A bill that would take some power away from condominium associations and allow condo owners to rent their properties has made it to the Legislature again but in a different form.

Rep. Jack Harper of Surprise, R-District 4, has resurrected the bill by amending another piece of legislation. Essentially, House Bill 2545, which had raised much concern in the Sun Cities because some feared it could affect the communities’ age overlay status, is back as part of HB 2558.

The new bill has similar wording to the original, which went nowhere in the Legislature, but includes one important change: If a no-rental clause was in place at the time of the unit purchase, that contract will still stand.

Even so, Reps. Rick Gray and Rep. Debbie Lesko, R-District 9, are prepared to vote no on the new bill when it comes before the full GOP caucus.

“I will vote any way my constituents want me to,” Lesko said and, in this case, that is no.

Added Gray: “I don’t think passing legislation is the way to do this.”

The new wording is attached to a bill concerning landlords forced to pay their former tenants unpaid utility bills, which Lesko and Gray had previously supported. But, Gray said, that bill has been “completely gutted and changed.”

Gray said he believed the original condo bill violated contract law, and he fought it.

“I thought it was just lawsuits waiting to happen,” Gray said.

Since this new bill doesn’t “arbitrarily negate” no-rental clauses in existing contracts, Gray said it is a move in the right direction, but he will still vote against it.

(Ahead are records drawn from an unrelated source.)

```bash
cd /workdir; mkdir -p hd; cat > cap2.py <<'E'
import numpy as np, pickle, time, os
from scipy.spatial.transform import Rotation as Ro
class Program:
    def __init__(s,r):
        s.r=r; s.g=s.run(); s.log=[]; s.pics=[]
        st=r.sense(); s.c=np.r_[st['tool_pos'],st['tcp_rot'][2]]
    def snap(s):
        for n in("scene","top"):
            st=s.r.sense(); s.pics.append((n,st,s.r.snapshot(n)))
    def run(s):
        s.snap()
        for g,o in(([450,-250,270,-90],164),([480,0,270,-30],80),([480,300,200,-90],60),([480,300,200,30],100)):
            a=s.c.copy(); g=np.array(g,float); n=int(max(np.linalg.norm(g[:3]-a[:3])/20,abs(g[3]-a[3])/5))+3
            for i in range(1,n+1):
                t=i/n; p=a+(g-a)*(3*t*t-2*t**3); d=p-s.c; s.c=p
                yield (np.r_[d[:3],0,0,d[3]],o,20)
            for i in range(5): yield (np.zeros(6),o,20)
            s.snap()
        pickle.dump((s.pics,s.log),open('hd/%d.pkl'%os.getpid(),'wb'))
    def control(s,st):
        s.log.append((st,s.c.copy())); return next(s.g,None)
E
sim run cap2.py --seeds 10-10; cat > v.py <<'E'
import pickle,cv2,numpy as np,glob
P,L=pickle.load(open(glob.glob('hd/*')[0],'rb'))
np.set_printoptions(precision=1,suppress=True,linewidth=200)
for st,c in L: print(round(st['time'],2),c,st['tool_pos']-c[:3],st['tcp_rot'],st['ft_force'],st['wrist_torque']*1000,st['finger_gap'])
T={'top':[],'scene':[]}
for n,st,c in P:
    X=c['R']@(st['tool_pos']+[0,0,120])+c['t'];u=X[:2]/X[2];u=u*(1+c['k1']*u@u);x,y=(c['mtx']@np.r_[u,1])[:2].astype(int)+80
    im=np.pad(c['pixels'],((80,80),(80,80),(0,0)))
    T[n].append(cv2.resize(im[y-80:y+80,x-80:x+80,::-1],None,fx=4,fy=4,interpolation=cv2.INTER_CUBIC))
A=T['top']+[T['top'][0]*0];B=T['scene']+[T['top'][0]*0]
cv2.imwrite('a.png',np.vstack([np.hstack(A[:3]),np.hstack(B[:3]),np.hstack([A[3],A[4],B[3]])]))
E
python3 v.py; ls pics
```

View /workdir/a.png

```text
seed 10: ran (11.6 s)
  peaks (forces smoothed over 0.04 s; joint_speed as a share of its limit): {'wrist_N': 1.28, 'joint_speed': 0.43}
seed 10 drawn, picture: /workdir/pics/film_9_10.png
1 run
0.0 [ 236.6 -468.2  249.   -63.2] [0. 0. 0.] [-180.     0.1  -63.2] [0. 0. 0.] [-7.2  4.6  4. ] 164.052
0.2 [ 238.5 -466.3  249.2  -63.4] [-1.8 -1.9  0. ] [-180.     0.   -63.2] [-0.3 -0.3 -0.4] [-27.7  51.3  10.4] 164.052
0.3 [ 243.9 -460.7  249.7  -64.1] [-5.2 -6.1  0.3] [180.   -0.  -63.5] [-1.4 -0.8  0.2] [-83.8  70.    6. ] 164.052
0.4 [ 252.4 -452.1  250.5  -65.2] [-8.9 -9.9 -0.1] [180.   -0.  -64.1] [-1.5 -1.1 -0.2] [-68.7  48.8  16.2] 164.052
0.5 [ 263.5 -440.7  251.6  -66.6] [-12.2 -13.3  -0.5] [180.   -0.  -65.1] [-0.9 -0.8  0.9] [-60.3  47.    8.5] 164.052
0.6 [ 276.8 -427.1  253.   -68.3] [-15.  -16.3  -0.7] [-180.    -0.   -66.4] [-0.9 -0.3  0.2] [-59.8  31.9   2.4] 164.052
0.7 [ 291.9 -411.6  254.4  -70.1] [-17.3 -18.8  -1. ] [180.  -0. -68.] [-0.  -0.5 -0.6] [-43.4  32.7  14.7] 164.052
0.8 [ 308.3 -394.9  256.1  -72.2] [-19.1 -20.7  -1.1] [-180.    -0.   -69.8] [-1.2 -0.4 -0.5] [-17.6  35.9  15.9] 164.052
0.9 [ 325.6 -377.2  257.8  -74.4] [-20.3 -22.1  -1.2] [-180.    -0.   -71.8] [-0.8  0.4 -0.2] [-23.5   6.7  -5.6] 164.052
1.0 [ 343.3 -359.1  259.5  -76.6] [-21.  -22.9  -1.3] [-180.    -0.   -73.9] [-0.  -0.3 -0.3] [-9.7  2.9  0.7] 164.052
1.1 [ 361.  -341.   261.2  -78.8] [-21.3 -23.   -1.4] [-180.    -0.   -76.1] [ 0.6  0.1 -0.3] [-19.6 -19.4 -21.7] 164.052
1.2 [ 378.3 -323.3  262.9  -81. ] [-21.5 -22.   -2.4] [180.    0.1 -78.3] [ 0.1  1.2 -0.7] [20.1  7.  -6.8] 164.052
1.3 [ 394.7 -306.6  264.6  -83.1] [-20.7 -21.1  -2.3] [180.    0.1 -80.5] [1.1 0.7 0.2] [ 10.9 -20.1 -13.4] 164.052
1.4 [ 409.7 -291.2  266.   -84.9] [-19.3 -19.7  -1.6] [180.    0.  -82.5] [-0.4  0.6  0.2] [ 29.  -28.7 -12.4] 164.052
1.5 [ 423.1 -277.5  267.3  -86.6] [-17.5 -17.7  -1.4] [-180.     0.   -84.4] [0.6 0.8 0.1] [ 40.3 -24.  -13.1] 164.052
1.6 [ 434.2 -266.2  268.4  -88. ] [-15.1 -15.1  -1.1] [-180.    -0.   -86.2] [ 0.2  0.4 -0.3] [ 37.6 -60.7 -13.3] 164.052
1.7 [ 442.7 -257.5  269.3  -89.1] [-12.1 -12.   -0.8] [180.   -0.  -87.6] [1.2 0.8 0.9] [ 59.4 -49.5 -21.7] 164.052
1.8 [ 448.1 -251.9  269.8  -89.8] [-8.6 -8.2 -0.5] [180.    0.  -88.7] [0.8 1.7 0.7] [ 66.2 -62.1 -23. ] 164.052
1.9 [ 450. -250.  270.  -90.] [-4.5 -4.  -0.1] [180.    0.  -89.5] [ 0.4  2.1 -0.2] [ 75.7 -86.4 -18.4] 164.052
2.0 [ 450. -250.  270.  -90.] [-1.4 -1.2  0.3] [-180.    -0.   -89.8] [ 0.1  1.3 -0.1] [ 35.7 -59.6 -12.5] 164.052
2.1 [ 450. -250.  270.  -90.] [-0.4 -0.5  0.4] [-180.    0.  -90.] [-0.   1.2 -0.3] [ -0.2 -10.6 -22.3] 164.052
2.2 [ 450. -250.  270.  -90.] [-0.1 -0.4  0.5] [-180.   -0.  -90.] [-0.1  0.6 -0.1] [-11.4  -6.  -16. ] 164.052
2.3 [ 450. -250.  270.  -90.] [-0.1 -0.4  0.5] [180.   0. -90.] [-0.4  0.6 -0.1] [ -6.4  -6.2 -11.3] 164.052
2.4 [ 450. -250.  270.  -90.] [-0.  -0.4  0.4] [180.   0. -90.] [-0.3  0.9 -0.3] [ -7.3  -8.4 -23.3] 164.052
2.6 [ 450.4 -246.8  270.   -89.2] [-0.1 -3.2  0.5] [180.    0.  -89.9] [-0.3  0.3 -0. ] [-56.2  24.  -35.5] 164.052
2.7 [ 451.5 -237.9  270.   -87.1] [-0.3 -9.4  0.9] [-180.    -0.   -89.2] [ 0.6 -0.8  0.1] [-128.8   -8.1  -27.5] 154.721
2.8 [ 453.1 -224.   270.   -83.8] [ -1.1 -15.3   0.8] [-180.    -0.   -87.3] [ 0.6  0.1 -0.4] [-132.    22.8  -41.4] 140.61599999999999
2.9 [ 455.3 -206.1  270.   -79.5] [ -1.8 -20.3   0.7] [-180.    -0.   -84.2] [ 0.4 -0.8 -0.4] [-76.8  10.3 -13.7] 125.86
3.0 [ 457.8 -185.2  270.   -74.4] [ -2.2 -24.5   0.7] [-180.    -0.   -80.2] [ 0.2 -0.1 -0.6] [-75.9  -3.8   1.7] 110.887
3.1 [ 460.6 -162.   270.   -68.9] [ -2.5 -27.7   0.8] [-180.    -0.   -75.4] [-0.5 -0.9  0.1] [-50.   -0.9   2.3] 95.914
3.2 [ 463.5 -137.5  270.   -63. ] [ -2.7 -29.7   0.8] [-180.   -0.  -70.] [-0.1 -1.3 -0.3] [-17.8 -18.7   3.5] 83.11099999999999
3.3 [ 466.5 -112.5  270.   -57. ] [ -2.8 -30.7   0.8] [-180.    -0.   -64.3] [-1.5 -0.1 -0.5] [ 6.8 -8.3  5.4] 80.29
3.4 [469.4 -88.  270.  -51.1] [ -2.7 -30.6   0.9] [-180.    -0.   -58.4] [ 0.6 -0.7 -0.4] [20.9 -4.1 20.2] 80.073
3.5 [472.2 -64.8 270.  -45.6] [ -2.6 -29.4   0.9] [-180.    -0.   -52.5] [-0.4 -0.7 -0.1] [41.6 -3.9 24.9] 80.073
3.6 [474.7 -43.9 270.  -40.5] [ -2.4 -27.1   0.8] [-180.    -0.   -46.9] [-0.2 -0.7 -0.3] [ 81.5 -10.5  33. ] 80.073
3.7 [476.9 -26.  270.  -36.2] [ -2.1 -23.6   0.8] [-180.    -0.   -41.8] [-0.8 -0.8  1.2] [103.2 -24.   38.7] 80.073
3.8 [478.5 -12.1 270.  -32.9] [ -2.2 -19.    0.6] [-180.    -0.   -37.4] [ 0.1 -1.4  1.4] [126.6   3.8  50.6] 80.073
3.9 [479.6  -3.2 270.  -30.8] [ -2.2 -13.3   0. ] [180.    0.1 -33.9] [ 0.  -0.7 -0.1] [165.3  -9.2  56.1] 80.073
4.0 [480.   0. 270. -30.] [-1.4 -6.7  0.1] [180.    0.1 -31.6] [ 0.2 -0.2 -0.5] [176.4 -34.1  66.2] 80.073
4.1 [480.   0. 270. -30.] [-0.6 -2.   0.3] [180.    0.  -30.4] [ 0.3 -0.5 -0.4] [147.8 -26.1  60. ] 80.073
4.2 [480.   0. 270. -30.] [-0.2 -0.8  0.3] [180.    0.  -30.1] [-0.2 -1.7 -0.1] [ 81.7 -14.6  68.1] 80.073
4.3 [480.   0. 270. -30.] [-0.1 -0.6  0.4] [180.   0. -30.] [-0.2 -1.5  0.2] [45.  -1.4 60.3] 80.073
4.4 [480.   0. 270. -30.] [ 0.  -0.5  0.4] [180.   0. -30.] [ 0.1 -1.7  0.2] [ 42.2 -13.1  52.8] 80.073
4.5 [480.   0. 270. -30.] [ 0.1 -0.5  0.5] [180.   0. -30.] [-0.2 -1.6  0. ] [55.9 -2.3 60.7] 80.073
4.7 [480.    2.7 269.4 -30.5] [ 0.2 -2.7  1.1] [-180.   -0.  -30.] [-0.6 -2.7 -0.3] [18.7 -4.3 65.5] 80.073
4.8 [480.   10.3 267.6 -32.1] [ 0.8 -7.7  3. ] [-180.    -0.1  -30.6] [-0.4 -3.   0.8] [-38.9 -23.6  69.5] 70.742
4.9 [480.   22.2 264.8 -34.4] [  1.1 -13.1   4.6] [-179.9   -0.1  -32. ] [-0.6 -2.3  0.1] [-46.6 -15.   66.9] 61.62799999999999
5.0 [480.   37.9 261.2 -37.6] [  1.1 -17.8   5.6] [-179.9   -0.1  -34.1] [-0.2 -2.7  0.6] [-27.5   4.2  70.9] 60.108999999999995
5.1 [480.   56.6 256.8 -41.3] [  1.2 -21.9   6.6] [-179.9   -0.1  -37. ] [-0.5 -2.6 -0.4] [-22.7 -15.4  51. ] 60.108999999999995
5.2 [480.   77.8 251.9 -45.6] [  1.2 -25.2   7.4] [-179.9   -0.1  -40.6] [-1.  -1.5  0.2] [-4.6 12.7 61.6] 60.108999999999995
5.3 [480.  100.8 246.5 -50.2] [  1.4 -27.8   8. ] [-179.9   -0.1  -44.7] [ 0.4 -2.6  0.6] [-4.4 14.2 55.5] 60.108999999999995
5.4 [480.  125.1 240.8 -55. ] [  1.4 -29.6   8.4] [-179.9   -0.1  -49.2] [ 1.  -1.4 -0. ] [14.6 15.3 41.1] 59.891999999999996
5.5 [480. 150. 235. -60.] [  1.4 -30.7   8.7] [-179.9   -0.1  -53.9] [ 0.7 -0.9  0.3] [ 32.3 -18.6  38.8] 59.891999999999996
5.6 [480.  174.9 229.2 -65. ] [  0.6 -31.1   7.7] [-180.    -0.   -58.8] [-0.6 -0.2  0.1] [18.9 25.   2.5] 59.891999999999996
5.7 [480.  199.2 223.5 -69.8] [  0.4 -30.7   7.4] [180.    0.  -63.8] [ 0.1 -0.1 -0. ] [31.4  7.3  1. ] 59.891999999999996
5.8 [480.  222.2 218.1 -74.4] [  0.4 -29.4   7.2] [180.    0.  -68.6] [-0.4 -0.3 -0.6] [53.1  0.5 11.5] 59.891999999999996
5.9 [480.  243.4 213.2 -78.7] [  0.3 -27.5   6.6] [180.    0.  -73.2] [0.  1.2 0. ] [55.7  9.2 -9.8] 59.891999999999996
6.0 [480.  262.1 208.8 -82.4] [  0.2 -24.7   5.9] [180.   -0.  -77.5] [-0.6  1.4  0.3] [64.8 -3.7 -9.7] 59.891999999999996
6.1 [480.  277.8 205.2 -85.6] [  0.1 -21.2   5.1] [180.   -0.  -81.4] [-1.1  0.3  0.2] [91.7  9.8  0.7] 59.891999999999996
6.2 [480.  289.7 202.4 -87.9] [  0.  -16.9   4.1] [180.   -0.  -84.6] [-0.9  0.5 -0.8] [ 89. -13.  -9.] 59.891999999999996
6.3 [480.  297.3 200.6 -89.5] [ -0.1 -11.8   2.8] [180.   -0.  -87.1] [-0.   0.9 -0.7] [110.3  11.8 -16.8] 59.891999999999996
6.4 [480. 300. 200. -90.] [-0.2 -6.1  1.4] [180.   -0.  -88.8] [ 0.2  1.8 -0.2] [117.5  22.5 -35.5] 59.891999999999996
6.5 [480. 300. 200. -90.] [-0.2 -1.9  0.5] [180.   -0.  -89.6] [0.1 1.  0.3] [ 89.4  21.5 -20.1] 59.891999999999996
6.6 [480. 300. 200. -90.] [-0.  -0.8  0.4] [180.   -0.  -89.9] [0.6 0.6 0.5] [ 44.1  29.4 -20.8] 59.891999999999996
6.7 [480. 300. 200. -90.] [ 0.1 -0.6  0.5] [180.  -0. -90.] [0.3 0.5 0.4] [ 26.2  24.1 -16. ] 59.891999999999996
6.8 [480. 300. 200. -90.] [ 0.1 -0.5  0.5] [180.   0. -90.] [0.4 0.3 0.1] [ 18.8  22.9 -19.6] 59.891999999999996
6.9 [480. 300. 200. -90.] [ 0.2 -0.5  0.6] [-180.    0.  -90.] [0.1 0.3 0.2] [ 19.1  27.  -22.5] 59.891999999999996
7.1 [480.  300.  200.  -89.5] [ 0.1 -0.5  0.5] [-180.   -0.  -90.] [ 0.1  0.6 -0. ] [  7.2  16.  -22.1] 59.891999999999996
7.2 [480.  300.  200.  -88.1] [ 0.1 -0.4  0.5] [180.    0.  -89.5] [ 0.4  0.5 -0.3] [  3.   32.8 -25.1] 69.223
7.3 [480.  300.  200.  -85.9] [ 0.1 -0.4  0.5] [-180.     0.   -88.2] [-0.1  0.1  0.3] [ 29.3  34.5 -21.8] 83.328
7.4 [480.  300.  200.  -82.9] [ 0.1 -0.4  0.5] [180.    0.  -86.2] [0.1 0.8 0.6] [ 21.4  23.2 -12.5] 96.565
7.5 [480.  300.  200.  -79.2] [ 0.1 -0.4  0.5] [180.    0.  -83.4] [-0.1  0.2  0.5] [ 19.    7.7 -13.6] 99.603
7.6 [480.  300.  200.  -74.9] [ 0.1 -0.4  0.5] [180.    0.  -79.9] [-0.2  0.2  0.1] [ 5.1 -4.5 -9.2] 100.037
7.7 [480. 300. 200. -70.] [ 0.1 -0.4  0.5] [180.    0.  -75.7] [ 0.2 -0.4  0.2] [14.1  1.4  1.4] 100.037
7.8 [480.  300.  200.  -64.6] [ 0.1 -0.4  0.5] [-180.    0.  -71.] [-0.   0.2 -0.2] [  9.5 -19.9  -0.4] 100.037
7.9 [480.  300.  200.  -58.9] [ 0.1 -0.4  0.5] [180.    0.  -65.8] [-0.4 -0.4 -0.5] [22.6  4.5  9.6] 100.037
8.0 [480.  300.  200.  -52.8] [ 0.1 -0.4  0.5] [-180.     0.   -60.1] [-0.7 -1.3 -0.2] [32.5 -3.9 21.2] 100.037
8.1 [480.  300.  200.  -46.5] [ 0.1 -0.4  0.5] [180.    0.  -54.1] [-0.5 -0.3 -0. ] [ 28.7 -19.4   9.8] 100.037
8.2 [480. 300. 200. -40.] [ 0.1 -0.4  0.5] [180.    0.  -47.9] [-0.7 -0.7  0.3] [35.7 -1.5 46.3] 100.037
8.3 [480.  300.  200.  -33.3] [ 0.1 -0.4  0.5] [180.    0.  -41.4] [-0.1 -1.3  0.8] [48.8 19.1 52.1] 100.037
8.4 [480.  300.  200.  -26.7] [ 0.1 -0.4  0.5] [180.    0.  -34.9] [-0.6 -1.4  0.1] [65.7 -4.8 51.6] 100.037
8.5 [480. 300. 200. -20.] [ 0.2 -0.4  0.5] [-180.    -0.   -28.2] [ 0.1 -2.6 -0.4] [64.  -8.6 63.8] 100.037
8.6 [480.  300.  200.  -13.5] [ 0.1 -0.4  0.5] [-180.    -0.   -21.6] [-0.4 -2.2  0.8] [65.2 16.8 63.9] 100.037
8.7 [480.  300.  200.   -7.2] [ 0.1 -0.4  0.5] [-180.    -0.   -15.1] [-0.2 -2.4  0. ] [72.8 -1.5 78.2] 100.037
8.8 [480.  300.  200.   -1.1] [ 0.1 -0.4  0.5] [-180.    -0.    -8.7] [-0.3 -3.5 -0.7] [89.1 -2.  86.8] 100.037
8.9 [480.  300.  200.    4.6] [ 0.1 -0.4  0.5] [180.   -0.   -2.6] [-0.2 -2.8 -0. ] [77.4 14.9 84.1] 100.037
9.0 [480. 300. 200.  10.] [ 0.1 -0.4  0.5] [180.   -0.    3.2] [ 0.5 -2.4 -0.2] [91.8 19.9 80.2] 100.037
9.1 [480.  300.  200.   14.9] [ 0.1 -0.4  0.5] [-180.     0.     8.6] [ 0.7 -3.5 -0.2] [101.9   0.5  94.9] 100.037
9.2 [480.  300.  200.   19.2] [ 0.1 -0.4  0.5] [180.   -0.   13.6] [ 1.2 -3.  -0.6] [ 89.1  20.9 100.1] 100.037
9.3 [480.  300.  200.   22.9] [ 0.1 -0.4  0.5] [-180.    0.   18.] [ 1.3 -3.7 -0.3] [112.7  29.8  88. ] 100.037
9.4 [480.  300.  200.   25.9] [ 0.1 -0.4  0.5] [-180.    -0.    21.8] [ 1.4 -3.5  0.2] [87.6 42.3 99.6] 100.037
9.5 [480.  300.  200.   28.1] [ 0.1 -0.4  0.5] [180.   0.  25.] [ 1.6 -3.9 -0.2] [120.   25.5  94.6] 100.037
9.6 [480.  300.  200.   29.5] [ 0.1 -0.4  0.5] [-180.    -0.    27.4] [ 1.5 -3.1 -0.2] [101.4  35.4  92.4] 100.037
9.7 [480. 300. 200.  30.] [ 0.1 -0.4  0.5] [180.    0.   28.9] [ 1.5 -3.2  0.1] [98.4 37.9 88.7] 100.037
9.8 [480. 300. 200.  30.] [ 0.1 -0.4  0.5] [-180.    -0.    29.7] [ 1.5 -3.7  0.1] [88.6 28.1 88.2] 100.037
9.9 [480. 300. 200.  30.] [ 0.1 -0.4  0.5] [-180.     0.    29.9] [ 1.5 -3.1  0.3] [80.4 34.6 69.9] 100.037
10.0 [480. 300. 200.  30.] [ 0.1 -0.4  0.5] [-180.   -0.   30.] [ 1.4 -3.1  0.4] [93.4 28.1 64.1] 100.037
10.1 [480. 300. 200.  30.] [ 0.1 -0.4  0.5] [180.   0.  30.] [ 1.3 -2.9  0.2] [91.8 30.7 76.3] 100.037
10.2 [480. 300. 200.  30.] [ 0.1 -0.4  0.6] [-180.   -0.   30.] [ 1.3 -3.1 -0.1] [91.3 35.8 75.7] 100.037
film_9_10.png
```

“I think it’s kind of trying to go halfway,” Gray said of the new bill. “I’ve made it plain that I’m going to vote no on it.”

Linda Lindquist, Sun City Home Owners Association board president, said while some people might not be able to sell their homes and are looking to rent, the bill has the potential to hurt all condo owners.

Lindquist explained if more than 50 percent of a condo community leases to renters, the building classifications change, and all utilities would be billed as a commercial property, leading to potential increases in water, gas, and more for everyone in that condo association.

“The bottom line is, it’s the unintended consequences,” Lindquist said.

Lesko and Gray were uncertain when a vote will occur on the new bill.

“I’m working on it,” Lesko said, regarding changes to benefit her constituents.

Both versions of the bill include stipulations that a condo owner would not need to supply the condo association with a copy of their contract with a renter, which raised concerns that Sun City’s age restrictions might be in danger, but Lesko said that would not be a problem.

“The whole age thing, that really is not a factor,” Lesko said. Sun City’s CC&Rs would still hold true for anyone living in their community, whether they are buying or renting.

While Gray and Lesko have been receiving many emails and calls about the condo bill, Gray recommended that concerned Sun Citians contact all the legislators, since everyone will be voting on the bill.

“This bill might not even make it all the way through, we just don’t know,” Lesko said.